Afastar-me do furacão, evitar a calmaria aparente do olho desse cataclismo era a única alternativa possível e capaz de me tirar das águas revoltas. Recolher-me, enclausurar-me eram formas de fugir, de evitar encarar o vento contra, as vagas mais revoltas. Onde estava o homem intrépido? O atrevido? O ousado? As confusões que atacam em bando quando o bom senso fraqueja ou colapsa momentaneamente, podem destruir, irremediavelmente as bases, os alicerces de todos os castelos que se constroem ao longo de toda uma vida. Os dias no quarto da pousada Berg, em Kéflávik, a uma hora de Reykjavik, na Islândia, estavam curando as dores dos machucados emocionais.

A pousada mais parece uma casa de gente de refinado gosto e cuidada nos mínimos detalhes. Nesta época do ano, inverno, de hóspede mesmo só eu. Melhor ainda. Ontem mesmo sai pelas ruas desertas nas proximidades do porto pesqueiro, de onde saem os barcos para pescar o cod, peixe que comemos no Brasil com o nome de bacalhau, que nunca foi peixe, na realidade, mas um processo que o torna tão valioso, salgado, consumido e apreciado mundo afora por suas variadas receitas e preferências.

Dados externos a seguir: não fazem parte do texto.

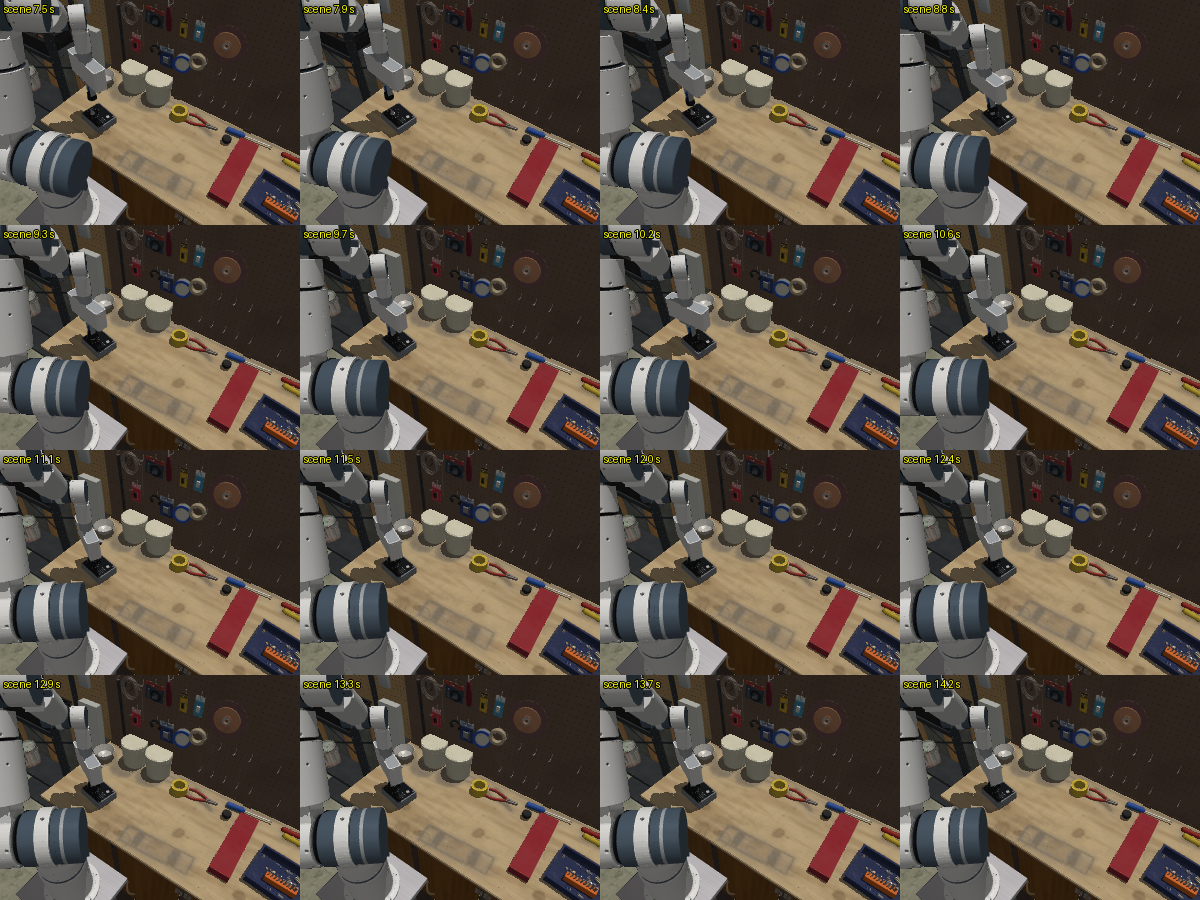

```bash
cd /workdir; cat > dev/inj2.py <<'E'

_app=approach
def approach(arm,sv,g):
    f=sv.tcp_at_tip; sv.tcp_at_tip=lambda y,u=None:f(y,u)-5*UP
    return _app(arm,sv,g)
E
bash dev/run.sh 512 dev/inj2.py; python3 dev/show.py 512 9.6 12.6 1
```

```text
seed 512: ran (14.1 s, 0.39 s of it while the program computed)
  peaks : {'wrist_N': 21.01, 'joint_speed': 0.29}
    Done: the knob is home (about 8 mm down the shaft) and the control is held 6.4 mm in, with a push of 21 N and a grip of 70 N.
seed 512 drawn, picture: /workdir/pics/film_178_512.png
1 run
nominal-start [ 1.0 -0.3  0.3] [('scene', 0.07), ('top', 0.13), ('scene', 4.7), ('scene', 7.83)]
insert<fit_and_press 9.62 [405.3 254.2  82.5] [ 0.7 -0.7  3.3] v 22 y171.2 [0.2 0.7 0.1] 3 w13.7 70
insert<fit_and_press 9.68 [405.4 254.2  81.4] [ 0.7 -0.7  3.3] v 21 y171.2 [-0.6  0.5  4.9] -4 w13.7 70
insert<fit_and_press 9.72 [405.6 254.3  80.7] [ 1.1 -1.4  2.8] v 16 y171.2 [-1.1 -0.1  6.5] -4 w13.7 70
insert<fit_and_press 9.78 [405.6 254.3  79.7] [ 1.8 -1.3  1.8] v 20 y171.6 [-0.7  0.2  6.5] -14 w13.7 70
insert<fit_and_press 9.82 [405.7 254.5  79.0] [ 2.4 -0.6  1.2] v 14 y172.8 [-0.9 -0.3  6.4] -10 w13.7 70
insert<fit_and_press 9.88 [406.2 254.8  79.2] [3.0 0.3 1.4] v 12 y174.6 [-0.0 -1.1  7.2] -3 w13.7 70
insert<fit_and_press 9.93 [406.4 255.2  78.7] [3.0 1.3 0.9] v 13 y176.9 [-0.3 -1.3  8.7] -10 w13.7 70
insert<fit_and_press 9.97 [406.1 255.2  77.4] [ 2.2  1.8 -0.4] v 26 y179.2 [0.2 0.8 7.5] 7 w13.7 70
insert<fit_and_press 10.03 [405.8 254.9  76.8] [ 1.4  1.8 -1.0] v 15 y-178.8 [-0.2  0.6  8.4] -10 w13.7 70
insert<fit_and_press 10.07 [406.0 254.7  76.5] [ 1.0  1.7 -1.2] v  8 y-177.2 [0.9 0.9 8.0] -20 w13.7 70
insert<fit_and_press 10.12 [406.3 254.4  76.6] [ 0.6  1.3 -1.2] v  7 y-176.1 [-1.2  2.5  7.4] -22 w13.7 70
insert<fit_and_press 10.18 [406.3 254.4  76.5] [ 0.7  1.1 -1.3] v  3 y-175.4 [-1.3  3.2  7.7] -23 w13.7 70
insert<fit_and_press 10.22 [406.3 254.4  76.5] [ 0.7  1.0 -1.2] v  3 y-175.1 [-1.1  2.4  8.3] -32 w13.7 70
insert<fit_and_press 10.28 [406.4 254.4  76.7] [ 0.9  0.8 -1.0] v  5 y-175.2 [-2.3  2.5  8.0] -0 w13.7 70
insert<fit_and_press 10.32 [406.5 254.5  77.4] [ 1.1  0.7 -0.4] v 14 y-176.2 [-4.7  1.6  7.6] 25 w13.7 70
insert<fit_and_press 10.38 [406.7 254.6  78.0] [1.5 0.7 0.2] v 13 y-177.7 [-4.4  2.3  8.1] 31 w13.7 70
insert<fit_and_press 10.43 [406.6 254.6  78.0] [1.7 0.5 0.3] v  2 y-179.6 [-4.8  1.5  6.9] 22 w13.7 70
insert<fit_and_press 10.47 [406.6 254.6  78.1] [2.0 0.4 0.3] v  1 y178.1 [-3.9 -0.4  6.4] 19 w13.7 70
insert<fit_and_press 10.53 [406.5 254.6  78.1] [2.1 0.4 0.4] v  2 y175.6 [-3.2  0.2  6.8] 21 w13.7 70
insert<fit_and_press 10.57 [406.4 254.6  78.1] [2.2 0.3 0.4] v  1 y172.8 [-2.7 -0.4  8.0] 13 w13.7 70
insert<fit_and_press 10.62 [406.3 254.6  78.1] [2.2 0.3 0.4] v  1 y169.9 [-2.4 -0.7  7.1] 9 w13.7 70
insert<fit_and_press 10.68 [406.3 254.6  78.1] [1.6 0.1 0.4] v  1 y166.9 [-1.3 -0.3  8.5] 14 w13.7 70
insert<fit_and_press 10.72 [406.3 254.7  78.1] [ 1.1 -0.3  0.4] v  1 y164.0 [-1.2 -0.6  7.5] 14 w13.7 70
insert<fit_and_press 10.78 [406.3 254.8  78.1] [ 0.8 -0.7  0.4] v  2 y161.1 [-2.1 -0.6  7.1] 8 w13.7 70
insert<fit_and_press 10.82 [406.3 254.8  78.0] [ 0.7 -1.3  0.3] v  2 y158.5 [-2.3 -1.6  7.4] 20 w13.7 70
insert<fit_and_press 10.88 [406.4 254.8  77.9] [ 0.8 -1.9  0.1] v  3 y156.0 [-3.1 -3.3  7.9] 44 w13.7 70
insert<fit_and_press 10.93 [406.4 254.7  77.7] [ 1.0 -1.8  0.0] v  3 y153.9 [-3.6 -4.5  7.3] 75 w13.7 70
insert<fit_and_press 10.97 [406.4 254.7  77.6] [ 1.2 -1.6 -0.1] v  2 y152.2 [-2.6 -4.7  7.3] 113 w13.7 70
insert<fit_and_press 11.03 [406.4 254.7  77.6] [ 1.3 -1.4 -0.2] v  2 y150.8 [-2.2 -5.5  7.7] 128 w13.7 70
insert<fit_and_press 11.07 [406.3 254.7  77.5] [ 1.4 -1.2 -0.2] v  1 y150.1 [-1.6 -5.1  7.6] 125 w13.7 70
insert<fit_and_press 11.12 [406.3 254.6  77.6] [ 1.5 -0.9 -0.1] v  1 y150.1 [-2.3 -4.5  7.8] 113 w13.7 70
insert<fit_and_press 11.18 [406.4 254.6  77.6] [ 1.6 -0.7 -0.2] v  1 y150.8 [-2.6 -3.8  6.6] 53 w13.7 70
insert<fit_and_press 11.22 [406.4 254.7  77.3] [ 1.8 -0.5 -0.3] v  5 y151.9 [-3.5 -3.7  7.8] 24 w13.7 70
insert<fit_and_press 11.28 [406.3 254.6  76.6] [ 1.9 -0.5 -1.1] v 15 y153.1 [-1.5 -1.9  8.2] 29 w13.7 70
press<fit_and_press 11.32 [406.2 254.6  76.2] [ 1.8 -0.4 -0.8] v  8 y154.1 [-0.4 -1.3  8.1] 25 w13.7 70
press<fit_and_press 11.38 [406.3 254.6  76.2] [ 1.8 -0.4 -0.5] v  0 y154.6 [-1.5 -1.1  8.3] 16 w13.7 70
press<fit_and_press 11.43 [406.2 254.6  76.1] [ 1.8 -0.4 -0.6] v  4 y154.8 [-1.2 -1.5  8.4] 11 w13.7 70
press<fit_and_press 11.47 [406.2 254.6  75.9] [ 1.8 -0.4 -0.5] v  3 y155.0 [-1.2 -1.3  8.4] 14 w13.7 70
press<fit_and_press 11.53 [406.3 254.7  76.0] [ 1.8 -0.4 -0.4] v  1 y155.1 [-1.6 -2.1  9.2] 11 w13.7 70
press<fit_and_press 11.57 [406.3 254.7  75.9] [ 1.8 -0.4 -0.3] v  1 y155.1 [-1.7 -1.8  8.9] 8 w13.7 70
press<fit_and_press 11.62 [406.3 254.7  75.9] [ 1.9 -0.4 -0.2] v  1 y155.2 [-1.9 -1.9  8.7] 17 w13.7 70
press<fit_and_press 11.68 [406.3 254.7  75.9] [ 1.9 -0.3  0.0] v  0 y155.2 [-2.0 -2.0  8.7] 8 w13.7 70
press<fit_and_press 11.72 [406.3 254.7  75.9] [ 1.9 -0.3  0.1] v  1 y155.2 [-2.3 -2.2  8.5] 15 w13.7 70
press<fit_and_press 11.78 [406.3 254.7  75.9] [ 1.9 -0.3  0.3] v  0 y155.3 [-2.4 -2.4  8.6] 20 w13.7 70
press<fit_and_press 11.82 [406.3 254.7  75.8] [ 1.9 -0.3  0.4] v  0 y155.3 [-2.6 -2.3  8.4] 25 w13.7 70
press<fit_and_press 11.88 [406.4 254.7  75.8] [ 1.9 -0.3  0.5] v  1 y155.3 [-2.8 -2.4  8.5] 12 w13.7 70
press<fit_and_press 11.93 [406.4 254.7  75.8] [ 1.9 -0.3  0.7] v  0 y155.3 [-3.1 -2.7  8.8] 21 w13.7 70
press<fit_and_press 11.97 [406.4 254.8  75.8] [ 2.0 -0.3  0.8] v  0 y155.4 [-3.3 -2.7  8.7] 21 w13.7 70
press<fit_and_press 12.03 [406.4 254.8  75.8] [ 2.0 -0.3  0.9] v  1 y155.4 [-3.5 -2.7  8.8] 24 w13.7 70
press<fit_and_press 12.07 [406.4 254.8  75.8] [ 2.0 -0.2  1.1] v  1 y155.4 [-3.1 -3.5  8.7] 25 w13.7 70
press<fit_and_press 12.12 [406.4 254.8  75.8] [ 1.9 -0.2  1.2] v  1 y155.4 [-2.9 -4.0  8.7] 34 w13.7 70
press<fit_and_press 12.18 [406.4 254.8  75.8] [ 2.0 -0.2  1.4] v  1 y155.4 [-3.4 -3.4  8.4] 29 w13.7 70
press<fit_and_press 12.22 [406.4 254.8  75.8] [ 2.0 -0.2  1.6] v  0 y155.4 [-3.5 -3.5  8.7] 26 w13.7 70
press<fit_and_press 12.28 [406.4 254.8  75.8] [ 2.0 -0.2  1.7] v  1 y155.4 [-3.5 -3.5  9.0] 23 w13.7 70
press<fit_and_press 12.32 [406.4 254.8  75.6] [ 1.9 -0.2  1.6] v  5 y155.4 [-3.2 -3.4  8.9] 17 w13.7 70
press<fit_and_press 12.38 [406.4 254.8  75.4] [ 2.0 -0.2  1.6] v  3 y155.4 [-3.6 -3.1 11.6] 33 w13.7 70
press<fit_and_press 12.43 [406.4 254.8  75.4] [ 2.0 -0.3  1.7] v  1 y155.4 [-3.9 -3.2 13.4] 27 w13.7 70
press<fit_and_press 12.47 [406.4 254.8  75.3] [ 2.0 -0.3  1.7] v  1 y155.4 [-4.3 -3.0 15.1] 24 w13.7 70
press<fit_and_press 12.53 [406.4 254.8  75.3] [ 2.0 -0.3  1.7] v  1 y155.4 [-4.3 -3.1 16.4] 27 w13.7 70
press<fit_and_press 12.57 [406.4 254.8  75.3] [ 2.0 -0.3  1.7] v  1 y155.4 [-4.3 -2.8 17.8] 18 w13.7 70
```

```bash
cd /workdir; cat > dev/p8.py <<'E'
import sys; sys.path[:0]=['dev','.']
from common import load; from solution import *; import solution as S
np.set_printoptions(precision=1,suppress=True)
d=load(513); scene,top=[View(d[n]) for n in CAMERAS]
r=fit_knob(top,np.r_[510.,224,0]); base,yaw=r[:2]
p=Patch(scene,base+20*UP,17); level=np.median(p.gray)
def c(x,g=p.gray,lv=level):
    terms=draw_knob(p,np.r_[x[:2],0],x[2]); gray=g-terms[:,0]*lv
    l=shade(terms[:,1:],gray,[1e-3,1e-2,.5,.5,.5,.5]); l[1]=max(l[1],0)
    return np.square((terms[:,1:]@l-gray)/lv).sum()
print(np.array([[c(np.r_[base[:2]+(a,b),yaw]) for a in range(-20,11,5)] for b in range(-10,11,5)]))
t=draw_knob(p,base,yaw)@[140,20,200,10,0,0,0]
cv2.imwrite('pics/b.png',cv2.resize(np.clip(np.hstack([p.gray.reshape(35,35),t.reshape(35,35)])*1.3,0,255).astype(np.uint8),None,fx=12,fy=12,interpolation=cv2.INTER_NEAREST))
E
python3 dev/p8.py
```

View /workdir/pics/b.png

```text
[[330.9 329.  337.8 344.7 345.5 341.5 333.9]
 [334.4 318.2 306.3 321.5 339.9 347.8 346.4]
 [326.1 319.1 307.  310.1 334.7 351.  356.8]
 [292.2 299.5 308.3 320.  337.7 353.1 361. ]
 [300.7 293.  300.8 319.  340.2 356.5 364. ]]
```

A pousada Berg fica numa colina e a poucos metros de um penhasco, de onde posso ver as montanhas cobertas de neve e sentir no rosto a força dos ventos frios que chegam do Polo Norte. Não sei explicar minha preferência por lugares frios, afastados, distantes, como o deserto do Sahara e o próprio Polo Norte, bem perto de onde cheguei quando me aventurei acima do Círculo Polar Ártico e vi a Aurora Boreal. Estar aqui, mesmo sem ter com quem comentar ou dividir essas emoções difrentes, está me fazendo bem ao corpo, à mente, ao coração e diminuindo o tamanho das feridas que estão sarando.

O vento cuida de tudo. O frio nos obriga a abraçarmos a nós mesmos, como um abraço apertado que damos na nossa própria alma para aquecer o espírito. Quando saí do Brasil, não tinha um destino determinado.

A vontade continua sendo nunca mais voltar. É fácil mandar fotografias e textos de qualquer parte do mundo, como faço agora. Não tenho feito outra coisa a não ser agarrar-me às palavras, às imagens que se descortinam à minha frente e sem mais tempo de olhar para trás. Confundo-me com o sol que mal nasce e logo se põe. As cores não são nítidas porque é quase sempre uma espécie de amanhecer e logo escurece. Sinto sono sem saber que horas são e me acordo sem ter noção se é dia ou noite, madrugada ou meio-dia. Tudo isso não me deixa pensar em nada, sem exceção. Caminhei até cansar carregando a minha pouca bagagem.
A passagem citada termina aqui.